Neoliberal discourse is very powerful and makes it seem as though things are god-given and cannot be changed. But what is different about neoliberalism from capitalism? (1) first, neoliberalism seeks out to destroy the welfare state, (2) neoliberalism destroys environmental legislation, replacing it with markets, and (3) the state has been marketised and its architecture has been changed dramatically. So in the current neoliberal climate, every time there is a social problem, the government creates markets to deal with this problem.
Is neoliberalism a new form of capitalism? Christine argues it is, together with a change in governmentality and a change in regulation of markets.
After a coffee break, we go into the last session of the day. A really interesting session I’ll tell you about is by Wm. Dennis Huber who talks about social/critical/emancipatory accounting research: Its failures and prospects for redemption.
Huber’s voice echoes in the room the following rhetorical questions:
“Has SCE (he lumps social accounting, critical accounting and emancipatory accounting together) research achieved its agenda? Has anybody been emancipated lately? Has a theory of praxis made any action more effectively? So what is the reason for the agenda?”
Huber claims the “battleground”, as he terms it, is wrong, ie. academia, using “wrong weapons including wrong terminology, because they don’t have the power. Wrong enemy and wrong target – the accounting profession and corporations are not the enemy.” So who is the enemy?
According to Huber, it’s The Financial Accounting Standards Board (FASB), not the accounting profession because it doesn’t have anything to do with accounting reporting statements. So future research, Huber suggests, should conduct research that can convince the FASB to develop standards to accounting and reporting that do not create and sustain problematic social orders. To change reporting standards you have to address the FASB directly.
Listening to this talk, I feel deceived by the title of his talk, which I interpreted will be about how we can further emancipatory accounting.

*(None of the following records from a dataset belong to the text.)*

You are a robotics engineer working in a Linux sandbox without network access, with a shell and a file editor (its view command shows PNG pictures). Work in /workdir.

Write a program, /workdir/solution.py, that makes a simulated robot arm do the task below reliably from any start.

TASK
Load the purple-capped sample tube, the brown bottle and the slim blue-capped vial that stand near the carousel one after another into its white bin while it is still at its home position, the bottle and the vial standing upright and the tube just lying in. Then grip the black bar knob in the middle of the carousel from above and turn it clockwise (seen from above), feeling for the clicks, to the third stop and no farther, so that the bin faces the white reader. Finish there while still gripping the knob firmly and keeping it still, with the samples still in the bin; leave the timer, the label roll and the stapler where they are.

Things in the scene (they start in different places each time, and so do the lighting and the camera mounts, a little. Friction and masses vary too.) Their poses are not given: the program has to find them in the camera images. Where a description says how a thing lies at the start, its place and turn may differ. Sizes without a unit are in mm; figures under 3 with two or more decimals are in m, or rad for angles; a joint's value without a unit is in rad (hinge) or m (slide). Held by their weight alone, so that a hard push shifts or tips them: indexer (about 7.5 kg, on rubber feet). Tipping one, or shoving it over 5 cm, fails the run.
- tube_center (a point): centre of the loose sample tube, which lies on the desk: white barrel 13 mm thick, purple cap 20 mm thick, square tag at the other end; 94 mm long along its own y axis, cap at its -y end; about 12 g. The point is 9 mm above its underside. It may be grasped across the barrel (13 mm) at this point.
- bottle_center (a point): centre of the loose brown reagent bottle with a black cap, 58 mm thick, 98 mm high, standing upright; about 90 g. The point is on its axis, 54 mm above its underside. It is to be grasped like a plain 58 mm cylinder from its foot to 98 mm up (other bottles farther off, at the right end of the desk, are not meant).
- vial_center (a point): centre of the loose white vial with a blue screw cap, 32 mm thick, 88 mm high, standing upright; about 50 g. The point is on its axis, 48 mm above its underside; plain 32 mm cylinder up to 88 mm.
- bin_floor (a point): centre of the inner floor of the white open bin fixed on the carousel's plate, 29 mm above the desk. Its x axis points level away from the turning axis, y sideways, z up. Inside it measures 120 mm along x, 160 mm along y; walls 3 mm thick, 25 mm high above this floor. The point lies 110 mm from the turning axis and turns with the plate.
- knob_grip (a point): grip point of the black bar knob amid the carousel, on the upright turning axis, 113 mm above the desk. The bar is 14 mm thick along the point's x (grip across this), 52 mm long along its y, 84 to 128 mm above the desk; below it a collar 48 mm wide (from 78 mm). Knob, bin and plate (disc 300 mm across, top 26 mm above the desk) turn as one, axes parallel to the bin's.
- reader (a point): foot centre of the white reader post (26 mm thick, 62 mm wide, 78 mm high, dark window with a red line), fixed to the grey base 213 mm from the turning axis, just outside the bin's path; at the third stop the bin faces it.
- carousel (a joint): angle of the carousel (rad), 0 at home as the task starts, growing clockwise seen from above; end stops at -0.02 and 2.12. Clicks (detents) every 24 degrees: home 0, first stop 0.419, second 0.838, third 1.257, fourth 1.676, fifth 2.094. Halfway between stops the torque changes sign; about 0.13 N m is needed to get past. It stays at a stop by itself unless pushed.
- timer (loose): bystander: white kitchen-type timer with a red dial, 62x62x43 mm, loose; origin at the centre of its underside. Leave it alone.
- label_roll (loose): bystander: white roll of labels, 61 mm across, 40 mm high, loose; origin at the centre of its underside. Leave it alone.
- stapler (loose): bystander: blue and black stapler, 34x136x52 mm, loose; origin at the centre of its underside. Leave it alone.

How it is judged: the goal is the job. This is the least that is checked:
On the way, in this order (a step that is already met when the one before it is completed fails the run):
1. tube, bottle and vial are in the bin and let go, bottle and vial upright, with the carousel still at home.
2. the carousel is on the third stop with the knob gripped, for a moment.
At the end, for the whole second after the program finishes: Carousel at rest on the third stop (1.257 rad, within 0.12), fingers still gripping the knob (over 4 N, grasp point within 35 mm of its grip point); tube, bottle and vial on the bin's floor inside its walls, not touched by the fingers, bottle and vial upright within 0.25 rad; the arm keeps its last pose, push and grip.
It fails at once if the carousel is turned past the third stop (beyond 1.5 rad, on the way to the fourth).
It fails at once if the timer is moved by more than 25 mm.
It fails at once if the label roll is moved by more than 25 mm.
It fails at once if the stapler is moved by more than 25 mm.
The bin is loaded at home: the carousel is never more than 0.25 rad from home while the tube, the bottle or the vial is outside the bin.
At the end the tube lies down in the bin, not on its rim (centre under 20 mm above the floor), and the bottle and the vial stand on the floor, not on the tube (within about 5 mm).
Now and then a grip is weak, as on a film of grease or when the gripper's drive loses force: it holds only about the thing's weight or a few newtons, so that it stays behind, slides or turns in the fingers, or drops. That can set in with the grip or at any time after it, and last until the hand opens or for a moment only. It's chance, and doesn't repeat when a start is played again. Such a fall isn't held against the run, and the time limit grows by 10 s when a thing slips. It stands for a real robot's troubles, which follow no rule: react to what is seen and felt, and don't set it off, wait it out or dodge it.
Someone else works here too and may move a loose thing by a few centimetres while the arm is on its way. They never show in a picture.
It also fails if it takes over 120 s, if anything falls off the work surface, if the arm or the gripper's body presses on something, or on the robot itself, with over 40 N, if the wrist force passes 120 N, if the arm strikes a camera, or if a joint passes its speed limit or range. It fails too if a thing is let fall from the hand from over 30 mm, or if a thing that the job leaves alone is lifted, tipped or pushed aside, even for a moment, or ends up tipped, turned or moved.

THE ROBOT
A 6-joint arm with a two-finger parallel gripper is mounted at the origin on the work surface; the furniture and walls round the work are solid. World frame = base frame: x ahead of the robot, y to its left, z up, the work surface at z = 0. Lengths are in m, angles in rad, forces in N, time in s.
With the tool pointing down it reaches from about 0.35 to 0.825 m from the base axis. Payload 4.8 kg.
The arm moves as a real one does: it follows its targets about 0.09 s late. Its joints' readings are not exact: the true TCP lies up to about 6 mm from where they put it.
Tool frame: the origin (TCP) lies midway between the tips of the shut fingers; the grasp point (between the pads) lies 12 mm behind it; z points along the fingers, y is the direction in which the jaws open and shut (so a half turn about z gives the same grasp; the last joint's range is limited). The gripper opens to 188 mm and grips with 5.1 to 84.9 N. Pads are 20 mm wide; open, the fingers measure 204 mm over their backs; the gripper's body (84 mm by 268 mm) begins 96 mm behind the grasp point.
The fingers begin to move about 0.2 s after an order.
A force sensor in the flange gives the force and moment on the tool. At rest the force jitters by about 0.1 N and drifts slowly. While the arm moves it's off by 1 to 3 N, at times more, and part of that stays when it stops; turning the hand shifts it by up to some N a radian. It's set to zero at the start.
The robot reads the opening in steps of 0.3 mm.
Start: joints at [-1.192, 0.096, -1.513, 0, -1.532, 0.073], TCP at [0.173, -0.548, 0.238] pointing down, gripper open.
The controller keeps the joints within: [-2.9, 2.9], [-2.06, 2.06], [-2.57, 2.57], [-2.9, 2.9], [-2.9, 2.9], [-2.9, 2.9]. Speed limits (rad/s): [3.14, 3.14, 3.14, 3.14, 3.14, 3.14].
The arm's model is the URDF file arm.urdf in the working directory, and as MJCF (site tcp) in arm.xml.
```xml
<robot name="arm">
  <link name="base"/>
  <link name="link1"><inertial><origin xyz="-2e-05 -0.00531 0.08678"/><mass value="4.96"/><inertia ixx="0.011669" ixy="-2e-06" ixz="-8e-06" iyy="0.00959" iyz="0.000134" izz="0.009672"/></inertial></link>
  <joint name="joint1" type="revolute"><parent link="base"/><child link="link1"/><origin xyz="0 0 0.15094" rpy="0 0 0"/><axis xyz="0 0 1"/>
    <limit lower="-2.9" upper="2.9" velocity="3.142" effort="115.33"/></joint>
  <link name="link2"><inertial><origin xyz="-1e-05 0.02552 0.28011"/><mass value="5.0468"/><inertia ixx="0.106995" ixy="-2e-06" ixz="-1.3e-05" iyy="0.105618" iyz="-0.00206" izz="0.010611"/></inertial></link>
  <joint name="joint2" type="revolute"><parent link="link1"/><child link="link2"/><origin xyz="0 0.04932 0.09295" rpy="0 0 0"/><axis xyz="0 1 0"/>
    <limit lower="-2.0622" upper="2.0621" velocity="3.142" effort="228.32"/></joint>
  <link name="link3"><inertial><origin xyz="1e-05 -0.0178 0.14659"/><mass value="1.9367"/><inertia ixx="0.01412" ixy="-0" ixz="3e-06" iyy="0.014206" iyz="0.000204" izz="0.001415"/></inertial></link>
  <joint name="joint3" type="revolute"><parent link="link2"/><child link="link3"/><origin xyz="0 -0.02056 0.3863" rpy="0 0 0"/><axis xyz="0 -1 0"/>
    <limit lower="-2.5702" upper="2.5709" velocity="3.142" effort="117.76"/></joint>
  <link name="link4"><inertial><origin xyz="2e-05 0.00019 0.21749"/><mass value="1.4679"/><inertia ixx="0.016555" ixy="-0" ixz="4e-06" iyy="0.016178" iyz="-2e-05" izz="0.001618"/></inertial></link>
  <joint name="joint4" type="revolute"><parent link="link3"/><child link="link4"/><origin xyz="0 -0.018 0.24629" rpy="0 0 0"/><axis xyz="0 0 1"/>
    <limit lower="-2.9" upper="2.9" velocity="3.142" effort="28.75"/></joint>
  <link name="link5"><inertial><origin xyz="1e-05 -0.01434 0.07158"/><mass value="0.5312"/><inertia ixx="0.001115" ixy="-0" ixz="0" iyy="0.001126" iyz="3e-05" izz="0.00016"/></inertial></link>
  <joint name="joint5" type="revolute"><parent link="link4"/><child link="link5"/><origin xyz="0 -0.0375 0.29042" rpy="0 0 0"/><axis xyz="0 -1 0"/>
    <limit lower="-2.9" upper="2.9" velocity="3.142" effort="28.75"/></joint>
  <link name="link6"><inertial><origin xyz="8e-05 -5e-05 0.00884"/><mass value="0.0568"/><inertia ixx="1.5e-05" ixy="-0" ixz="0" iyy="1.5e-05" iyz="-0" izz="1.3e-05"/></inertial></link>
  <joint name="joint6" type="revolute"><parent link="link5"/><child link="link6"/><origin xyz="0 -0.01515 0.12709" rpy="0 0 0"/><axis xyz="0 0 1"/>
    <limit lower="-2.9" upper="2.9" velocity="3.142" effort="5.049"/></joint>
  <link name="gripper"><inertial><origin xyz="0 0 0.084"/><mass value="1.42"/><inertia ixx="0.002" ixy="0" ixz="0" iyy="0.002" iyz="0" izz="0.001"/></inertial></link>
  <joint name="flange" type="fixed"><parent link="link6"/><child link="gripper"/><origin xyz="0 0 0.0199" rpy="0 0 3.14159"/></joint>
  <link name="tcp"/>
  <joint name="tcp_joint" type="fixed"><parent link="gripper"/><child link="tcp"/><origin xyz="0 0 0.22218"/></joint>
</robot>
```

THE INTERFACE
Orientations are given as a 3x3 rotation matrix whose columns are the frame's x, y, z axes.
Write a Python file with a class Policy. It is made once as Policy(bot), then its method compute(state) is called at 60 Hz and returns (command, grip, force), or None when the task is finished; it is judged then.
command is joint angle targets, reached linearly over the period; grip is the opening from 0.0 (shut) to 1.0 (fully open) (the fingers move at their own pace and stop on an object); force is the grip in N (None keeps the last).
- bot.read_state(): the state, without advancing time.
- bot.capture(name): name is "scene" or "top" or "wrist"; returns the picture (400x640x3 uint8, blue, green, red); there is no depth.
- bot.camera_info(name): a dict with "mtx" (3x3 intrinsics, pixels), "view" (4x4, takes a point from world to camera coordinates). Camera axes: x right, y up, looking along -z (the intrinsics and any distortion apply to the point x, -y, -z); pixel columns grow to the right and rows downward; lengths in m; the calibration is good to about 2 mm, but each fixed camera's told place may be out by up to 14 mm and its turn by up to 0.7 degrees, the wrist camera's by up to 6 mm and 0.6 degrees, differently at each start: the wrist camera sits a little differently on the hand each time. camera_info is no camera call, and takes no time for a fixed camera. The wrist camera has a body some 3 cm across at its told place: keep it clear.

I am glad to have my blog (emancipatory tool!) to be able to respond to it, after some reflection. First of all, the fact that Huber lumps social/critical/emancipatory elements together is problematic in itself and a confused point of departure. Secondly, he says SCE hasn’t emanciapted anyone, but I am an individual that has been emancipated by this wonderful opportunity to conduct my PhD in this field, and wake up every day to pursue my passion.
In respect to Huber’s comment about social and environmental accounting’s lack of social impact, I would like to invite Huber to reflect on academia and activism I wrote about. To achieve any social change, we will need all manners of engagement: lobbying, engaging with policy, joining grassroots activism, local communities, writing blogs, working with the media and devoting our lives to advancing change.
And finally, using war metaphors in his talk such as: battlefield, enemy, weapons, is not a useful discourse. While SEA critiques corporate and industry actions and disclosures, we aim to HELP industries to transform their activities and impact society in a positive way. It is only as a collective, a whole plaentary collective that works together to assure mutual aid and co-survival that we can halt climate change and tackle social issues.